While some aristocrats during the decline of the aristocracy have used their titles and heritage in defiance of the new popular democracies in Europe, many more defend their privilege and take pride in it. They are the core of Europe, the essential cultural center which will be attacked and derogated for its insularity and anti-democratic elitism, but which must remain. A thousand years of empire, church, and cultural greatness cannot continue with no one to defend them. Despite progressives’ demands to remove all monarchies and to dismantle the aristocracy by popular revolt and revolution, aristocrats aren’t budging. They matter, and they know they matter.
Dodsworth gets it, and his wife does not. She sees only the trappings of aristocratic privilege and not the substance behind it. The gulf between the two cultural traditions – that of America and Europe – is one thing, but the superficial, vapid, inconsequential life of Fran Dodsworth and the enduring aristocratic values of Kurt made marriage impossible.
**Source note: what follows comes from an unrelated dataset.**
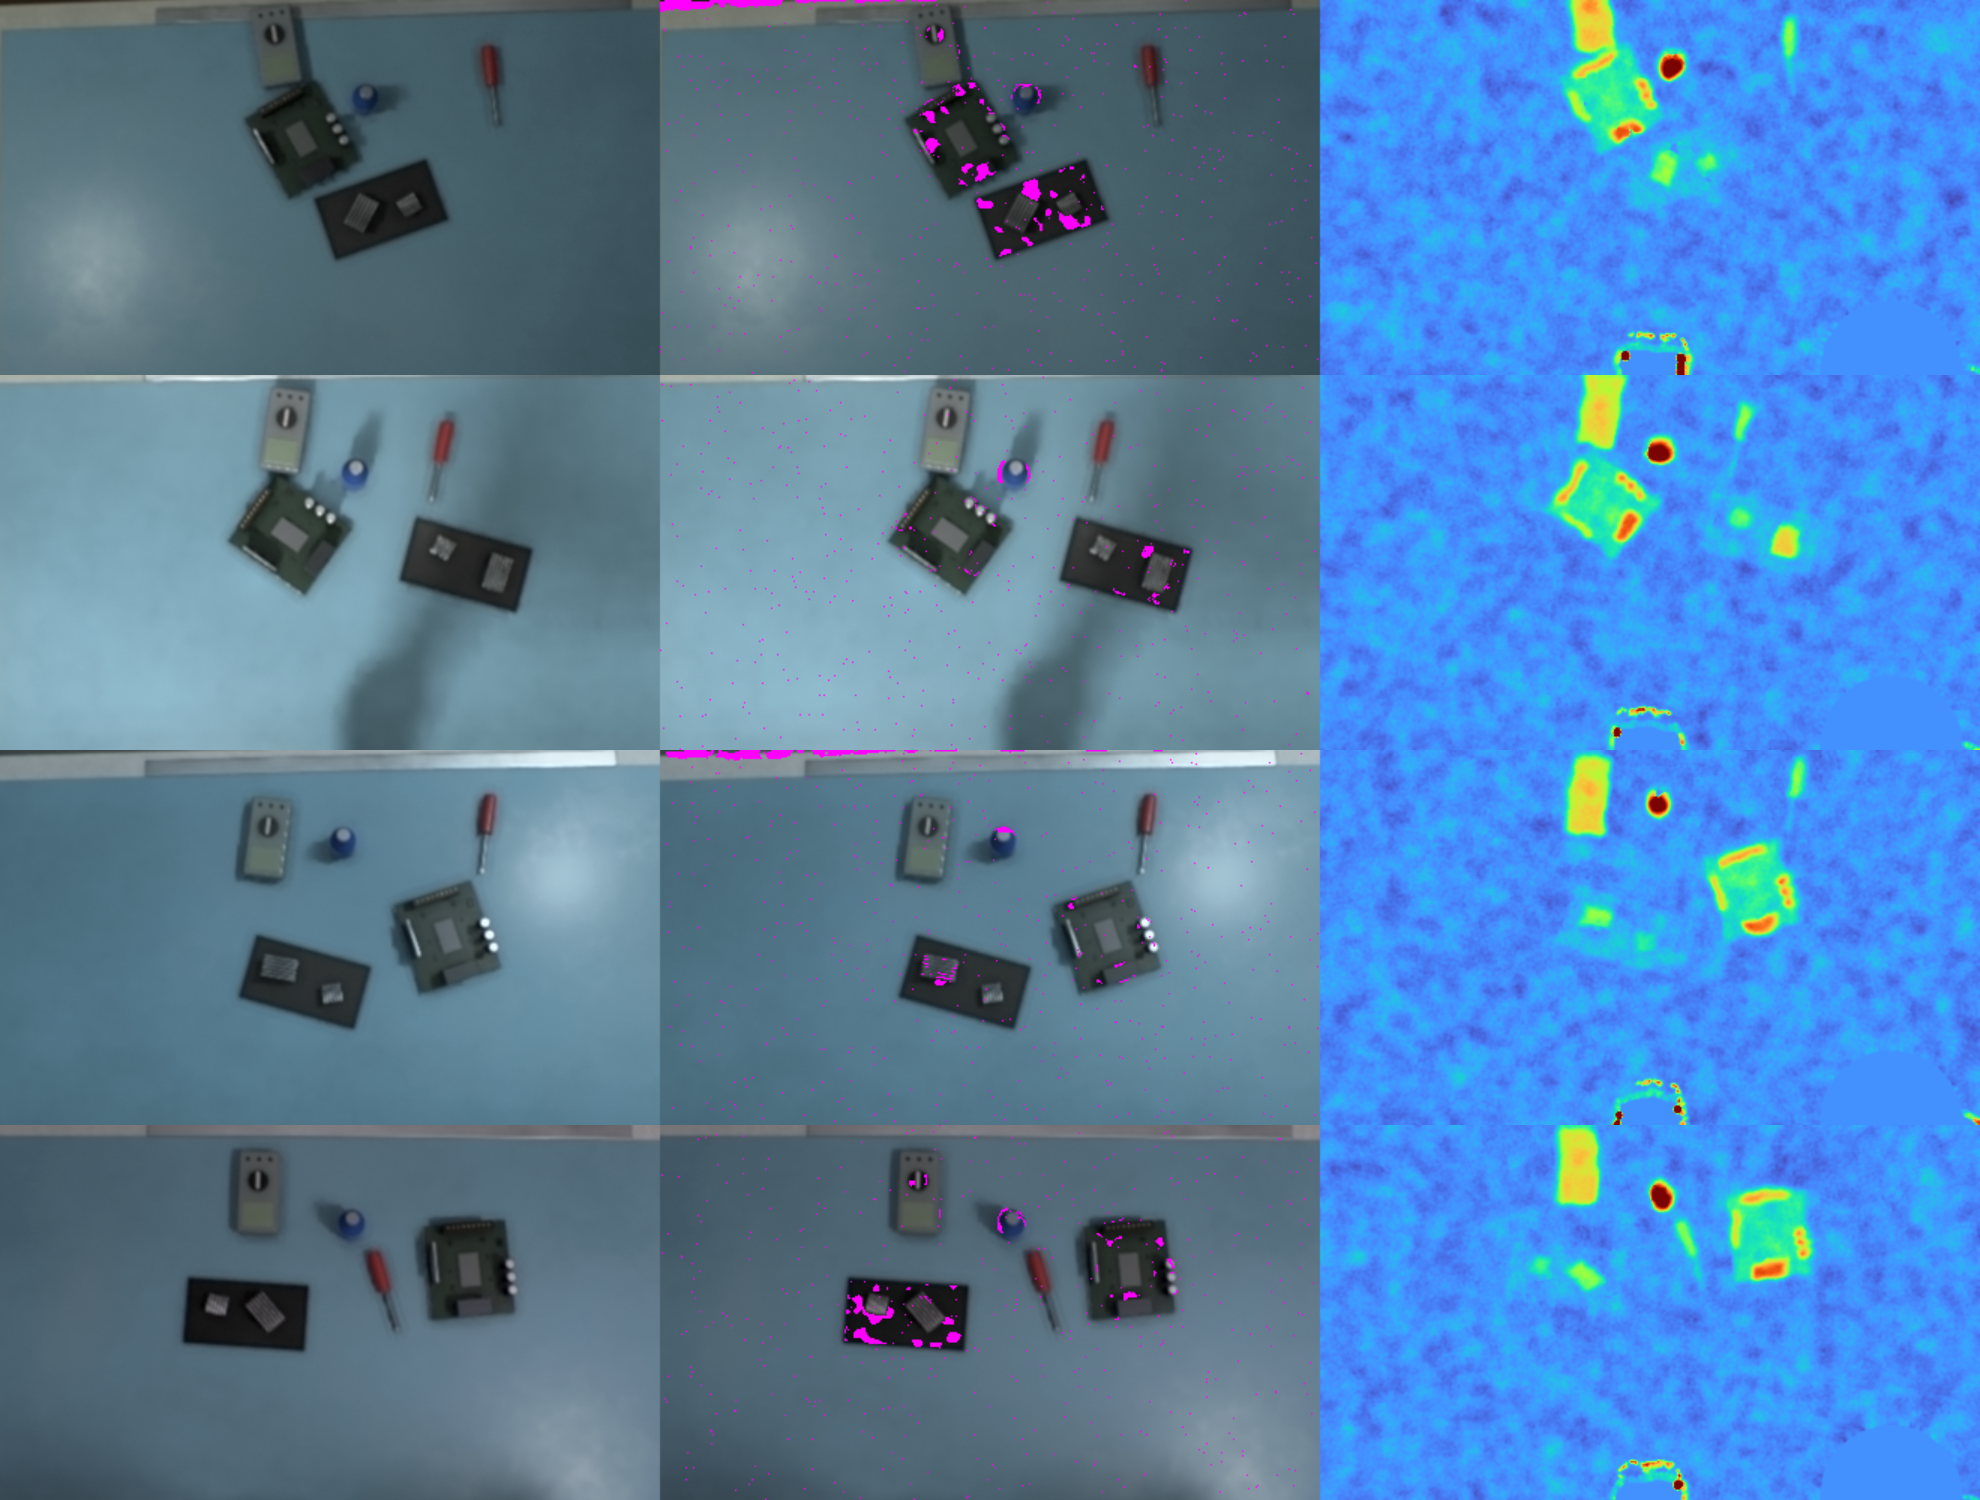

Von Obersdorf defends his sybaritic lifestyle as a continuation of the best European social and intellectual traditions. Yes, his life is one of elegant soirees, formal dinners, vernissages, hunting, and sojourns on the Riviera; but it is always high-toned, never crass, always intellectually stimulating, and above all a continuation of the grand courtly traditions of their ancestors.
As much as American progressives may consider the European aristocracy a corrupt, outdated, and historically irrelevant institution, they, like Fran Dodsworth, miss the point entirely. It was the European elite, the wealthy, propertied, titled aristocracy who built and extended kingdoms, who brought Western culture and values to their colonies, who were inheritors and curators of Greek and Roman civilization, and who brought high art, science, literature, philosophy and intellectual sophistication to the world.
So hammering the von Obersdorfs for their sybaritic pleasures, snickering at the libertinage of Fellini’s Roman sophisticates, laughing at the viscounts, dukes, and their retinues skiing Gstaad or summering at St Tropez misses the point. They are continuing a courtly tradition of privileged leisure and ‘sophisticated indolence’.
Dodsworth, his wife, and ordinary Americans can never hope to understand the underlying nature of European aristocracy, or of aristocracy in general – the royalty not only of Paris, London and St Petersburg, but the American royalty of Beacon Hill, Back Bay, Rittenhouse Square, and Park Avenue. ‘Wealth hath its privileges’ but so do the well-to-do and highborn. It is a mistake to assume that noblesse oblige always applies, that the aristocracy always has a duty to perform. Its duty is only to be, to continue its storied traditions no matter how diluted or even dissolute they become.
There is a point to la dolce vita – elevated purpose, commitment, and responsibility to others has no real existential meaning. The past has been created, and those fortunate enough to be the beneficiaries of the best of it, have no concerns other than to live traditions. Both Dodsworths heard a lot from the Count von Obersdorf but only Sam was paying attention. He finally took the apparently sybaritic but essentially historic behavior and life of the Count as acceptable and worthy. His wife was the villain, the ignoramus, the succubus.
Every society needs a cultural center, and those of Europe and Asia insistently defend theirs. America, with no such locus or cultural epicenter, looks at Europe enviously and and critically. While we may appreciate the contribution of French kings to world culture, we cannot abide the pleasure of their descendants. Our problem, definitely not theirs.